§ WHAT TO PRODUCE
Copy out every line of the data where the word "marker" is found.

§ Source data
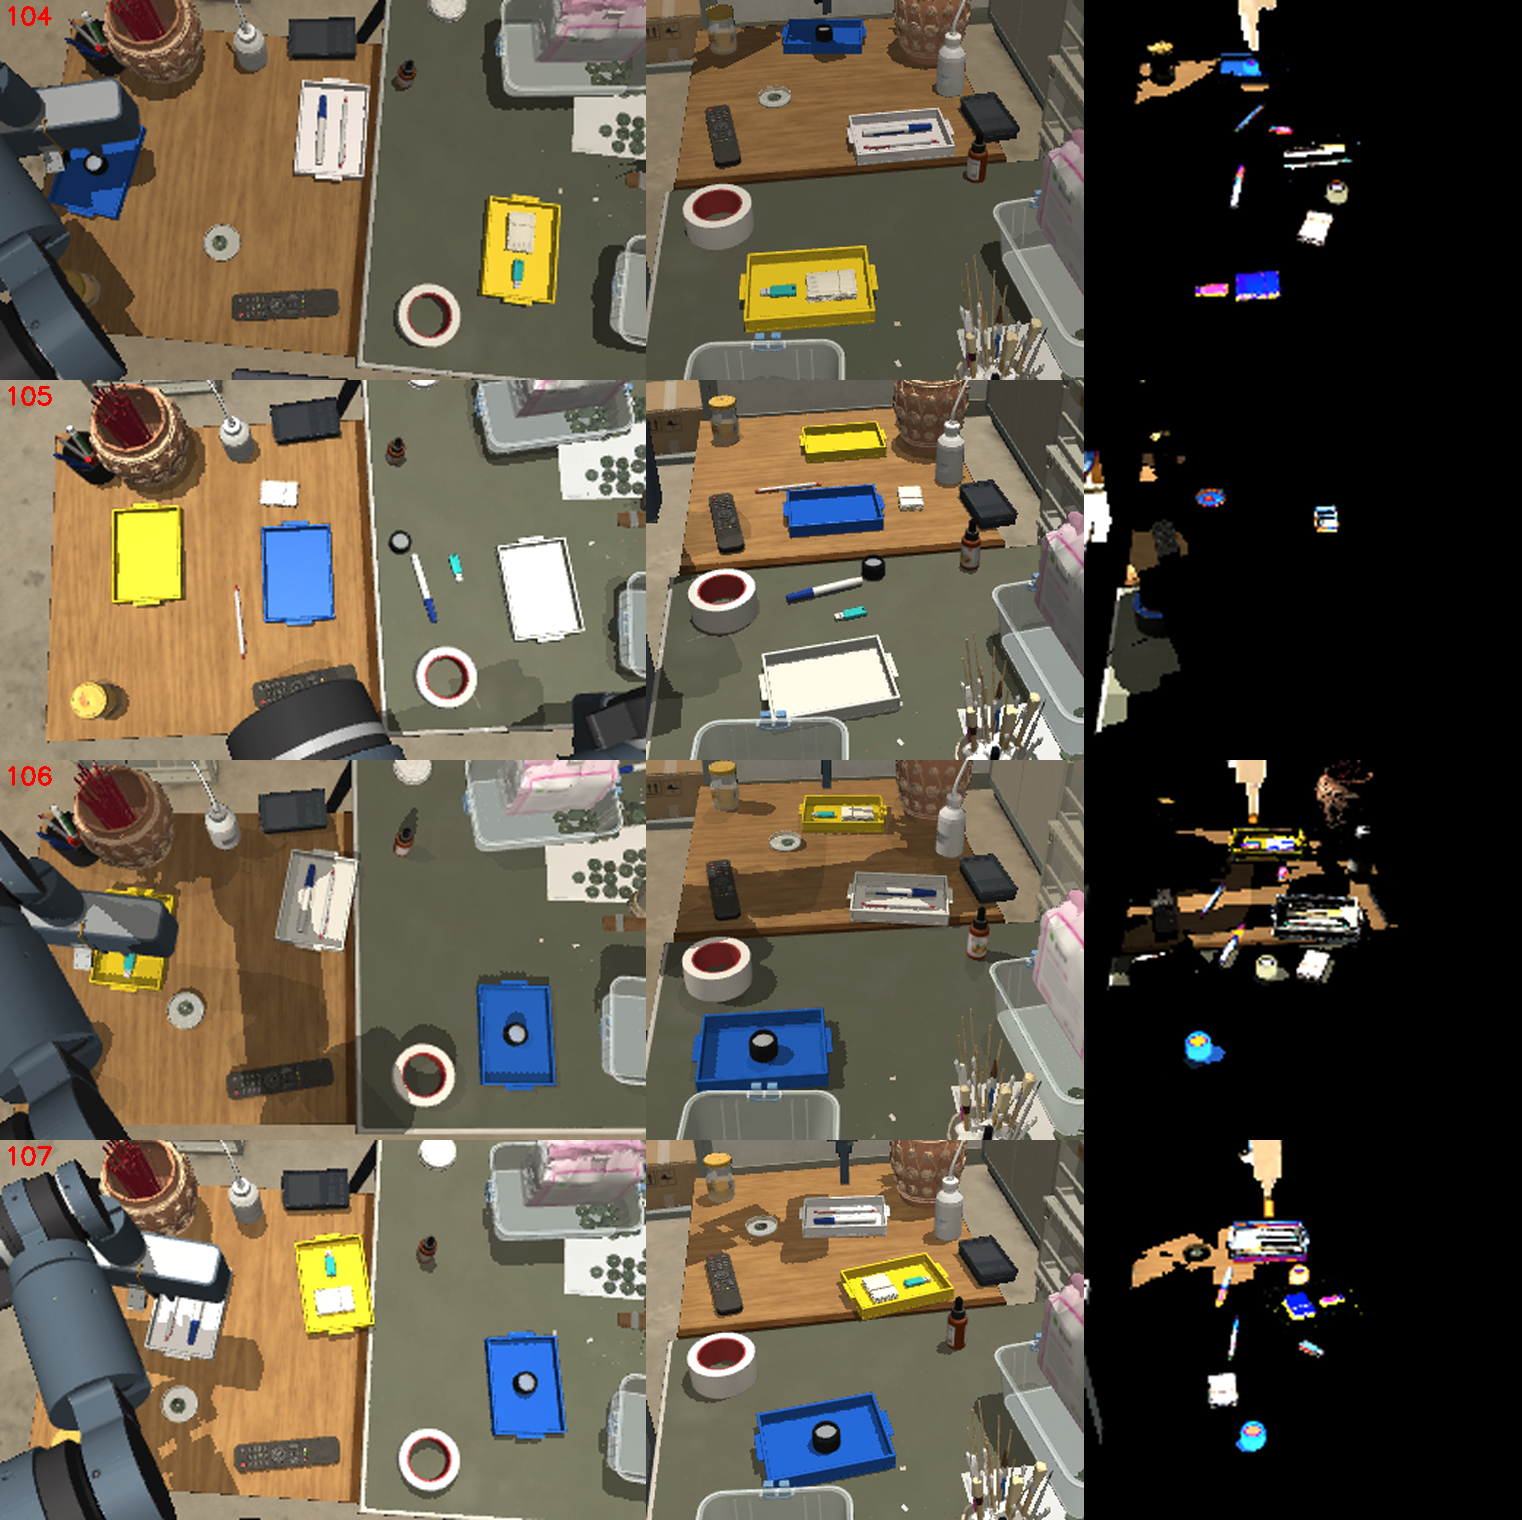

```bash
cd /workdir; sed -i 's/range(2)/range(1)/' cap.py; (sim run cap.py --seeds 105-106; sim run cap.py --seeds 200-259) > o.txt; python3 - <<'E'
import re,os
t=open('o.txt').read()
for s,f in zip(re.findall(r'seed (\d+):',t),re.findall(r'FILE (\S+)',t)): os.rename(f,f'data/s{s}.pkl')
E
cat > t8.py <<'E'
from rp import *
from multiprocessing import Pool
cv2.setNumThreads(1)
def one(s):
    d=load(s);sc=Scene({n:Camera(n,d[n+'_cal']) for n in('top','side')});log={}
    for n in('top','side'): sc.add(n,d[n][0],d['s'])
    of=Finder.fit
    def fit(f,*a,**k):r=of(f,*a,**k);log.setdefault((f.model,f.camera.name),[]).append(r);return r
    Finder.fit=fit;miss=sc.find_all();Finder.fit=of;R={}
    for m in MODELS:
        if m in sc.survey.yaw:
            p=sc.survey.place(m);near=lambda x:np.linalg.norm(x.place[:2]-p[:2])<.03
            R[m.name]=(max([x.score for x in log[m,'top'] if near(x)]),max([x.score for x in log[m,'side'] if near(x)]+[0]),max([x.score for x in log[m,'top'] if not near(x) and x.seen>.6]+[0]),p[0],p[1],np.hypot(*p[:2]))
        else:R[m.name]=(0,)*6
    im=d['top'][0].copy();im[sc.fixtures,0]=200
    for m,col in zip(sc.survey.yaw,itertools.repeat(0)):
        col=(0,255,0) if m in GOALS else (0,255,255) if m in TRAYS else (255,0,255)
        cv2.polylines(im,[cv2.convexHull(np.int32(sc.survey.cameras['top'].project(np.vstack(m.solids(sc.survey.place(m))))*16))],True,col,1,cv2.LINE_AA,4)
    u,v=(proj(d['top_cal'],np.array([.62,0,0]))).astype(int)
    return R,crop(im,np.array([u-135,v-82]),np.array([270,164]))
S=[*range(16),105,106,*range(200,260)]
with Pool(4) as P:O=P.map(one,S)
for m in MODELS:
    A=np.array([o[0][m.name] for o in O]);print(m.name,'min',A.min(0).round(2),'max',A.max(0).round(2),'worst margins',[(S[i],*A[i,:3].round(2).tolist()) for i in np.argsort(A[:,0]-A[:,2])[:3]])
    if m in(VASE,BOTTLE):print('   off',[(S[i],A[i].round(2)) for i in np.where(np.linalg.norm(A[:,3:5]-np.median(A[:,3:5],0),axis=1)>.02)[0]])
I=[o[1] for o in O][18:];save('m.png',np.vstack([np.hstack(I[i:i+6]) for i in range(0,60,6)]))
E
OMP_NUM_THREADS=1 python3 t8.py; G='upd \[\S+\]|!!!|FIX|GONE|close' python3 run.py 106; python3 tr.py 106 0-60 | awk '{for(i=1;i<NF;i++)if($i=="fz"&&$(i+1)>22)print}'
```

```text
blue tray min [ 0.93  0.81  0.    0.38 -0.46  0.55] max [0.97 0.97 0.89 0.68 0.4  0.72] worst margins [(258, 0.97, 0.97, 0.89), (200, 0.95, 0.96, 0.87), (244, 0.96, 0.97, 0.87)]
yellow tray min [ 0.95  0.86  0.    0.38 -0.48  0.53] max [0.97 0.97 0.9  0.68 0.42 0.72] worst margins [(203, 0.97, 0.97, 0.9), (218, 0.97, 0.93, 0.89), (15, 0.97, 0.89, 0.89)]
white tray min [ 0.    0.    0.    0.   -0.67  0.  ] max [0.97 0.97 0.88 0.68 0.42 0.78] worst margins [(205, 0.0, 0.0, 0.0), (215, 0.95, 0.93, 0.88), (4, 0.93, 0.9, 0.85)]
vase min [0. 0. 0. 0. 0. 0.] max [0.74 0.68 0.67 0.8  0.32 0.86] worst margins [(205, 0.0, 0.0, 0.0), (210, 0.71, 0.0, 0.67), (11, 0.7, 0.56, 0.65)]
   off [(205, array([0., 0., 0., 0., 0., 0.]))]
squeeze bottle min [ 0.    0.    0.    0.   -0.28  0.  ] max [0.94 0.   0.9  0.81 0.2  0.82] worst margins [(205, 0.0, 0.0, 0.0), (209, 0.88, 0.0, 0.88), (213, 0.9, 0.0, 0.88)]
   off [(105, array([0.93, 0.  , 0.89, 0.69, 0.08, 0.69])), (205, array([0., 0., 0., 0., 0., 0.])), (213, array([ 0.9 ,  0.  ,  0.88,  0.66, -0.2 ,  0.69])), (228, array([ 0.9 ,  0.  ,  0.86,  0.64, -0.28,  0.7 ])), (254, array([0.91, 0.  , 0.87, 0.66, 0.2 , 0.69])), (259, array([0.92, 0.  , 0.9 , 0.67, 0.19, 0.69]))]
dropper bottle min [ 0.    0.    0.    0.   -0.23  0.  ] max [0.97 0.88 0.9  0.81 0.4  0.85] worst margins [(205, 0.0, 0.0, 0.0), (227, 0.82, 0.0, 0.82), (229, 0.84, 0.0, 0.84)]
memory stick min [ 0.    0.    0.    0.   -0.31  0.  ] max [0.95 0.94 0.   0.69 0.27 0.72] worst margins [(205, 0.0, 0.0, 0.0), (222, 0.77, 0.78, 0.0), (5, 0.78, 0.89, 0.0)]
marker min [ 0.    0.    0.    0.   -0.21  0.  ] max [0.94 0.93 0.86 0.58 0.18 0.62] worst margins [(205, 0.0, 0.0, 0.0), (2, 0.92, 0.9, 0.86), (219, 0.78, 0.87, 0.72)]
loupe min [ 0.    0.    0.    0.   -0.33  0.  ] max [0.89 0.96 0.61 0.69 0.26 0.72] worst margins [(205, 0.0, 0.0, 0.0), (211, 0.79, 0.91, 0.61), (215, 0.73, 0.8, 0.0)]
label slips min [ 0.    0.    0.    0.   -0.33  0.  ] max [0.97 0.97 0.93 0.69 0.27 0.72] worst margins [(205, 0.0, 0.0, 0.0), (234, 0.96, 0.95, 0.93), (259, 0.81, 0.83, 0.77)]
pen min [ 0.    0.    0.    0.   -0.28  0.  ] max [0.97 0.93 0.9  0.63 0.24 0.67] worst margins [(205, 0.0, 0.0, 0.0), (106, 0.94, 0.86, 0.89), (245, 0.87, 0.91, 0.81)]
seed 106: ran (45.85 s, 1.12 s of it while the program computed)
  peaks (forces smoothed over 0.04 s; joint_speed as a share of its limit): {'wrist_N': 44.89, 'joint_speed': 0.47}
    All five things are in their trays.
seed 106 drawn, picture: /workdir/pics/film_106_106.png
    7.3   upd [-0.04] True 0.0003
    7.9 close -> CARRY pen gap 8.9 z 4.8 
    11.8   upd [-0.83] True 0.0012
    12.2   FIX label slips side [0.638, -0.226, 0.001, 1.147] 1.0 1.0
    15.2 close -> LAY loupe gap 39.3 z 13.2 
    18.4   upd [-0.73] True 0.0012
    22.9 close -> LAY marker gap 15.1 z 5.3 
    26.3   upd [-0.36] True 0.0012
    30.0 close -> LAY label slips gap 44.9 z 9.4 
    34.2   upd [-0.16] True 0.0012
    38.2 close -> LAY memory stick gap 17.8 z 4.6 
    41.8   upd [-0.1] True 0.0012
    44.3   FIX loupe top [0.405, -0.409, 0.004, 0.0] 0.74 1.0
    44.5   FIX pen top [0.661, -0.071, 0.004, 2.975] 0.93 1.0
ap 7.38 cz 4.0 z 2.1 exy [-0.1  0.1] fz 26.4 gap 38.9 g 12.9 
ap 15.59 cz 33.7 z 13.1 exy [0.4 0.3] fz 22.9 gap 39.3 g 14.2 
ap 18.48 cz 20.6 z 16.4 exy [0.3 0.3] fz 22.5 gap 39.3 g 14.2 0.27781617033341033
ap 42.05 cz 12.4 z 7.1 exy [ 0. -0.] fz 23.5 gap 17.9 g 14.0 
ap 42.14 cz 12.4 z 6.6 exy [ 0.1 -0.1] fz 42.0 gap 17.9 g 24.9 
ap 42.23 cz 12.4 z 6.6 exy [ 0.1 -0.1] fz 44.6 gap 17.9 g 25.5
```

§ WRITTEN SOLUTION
marker min [ 0.    0.    0.    0.   -0.21  0.  ] max [0.94 0.93 0.86 0.58 0.18 0.62] worst margins [(205, 0.0, 0.0, 0.0), (2, 0.92, 0.9, 0.86), (219, 0.78, 0.87, 0.72)]
    22.9 close -> LAY marker gap 15.1 z 5.3 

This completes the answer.